Running Powershell as administrator, type:

Get-Process | Select Name, PrivilegedProcessorTime | `
Sort-Object PrivilegedProcessorTime -Descending

The process at the top of the list is the process currently using the most kernel mode CPU time right now. If that process is not "System," then you've just figured out what user mode process is causing this CPU usage. If the process with the highest Privileged Processor Time is System, which I suspect it is, then it's a little more complicated.

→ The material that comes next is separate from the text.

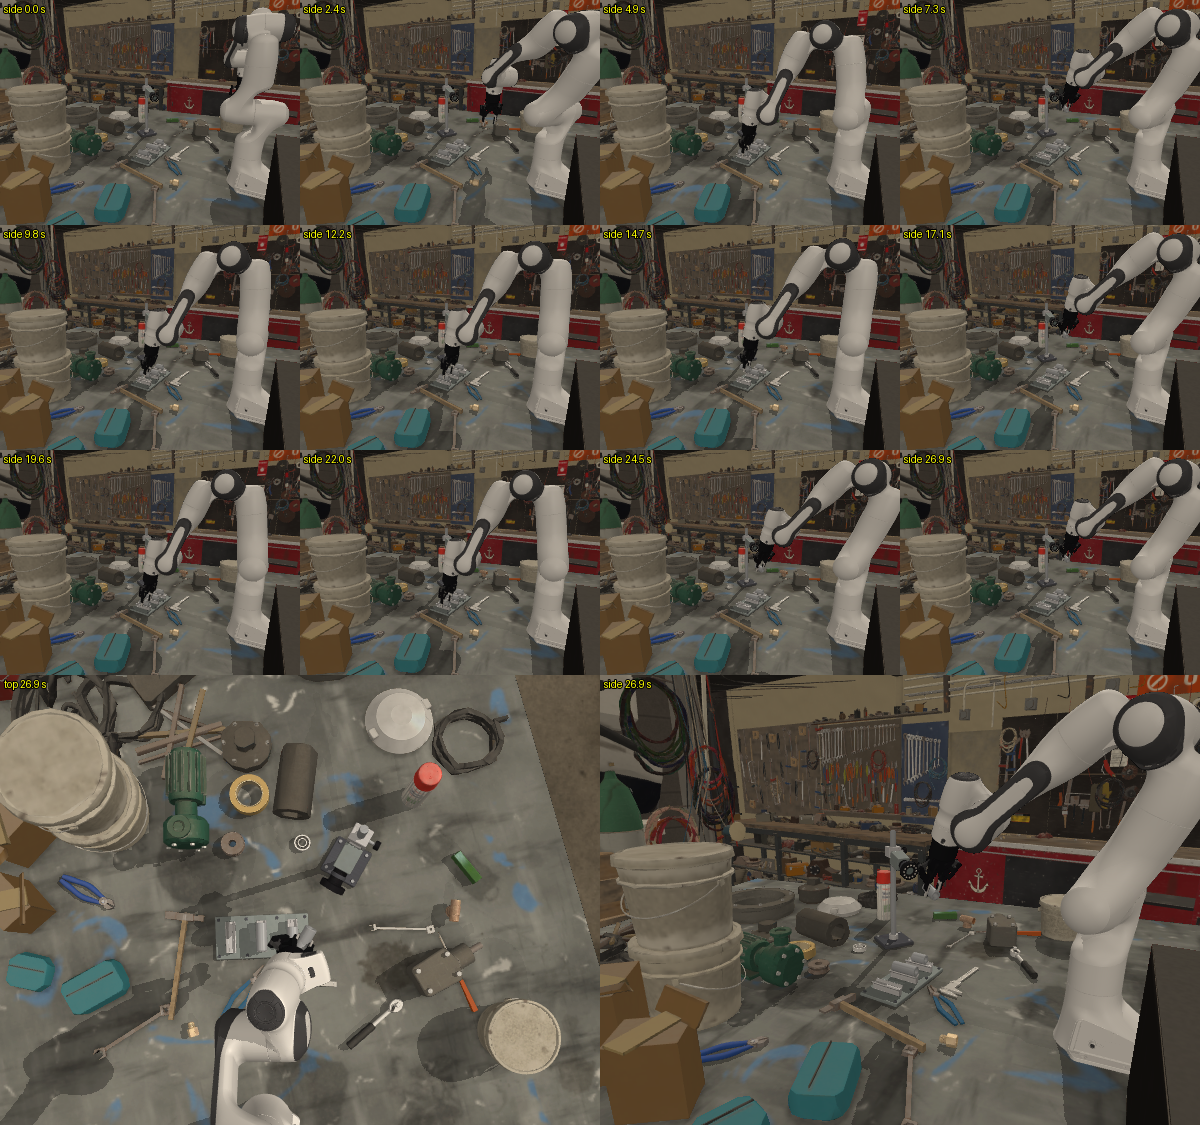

Open Process Explorer. Optionally, set up your symbol server. Make sure you are running with full UAC elevation. Right click the System "process" and go to Properties. Then go to the Threads tab. Sort the threads by CPU usage. The thread that's causing all this kernel mode work should be here. If you look at the module listed under Start Address, it should give you a clue as to what the work is related to. If it's NDIS.sys, for instance, that's a network interface driver. If you set up the symbol server, you should see the name of a function within a module (unless the module is non-Microsoft,) else you'll just see a numerical offset from the module's start address.

Alternatively, use Xperf from the Windows Performance Toolkit to profile interrupts, DPCs, etc.

xperf -on PROC_THREAD+LOADER+DPC+INTERRUPT

and stop recording with xperf -d logfile.etl

Xperf replaces the old Kernrate tool, and can net you some extremely detailed data.

When a CPU is doing work in kernel mode, it's mostly running interrupt service routines. (ISRs) When an interrupt occurs, user mode work is suspended on that processor, and the CPU runs the ISR registered to that interrupt. If you find your CPU spending an inordinate amount of time on these interrupts, that usually indicates a faulty device driver that needs to be updated.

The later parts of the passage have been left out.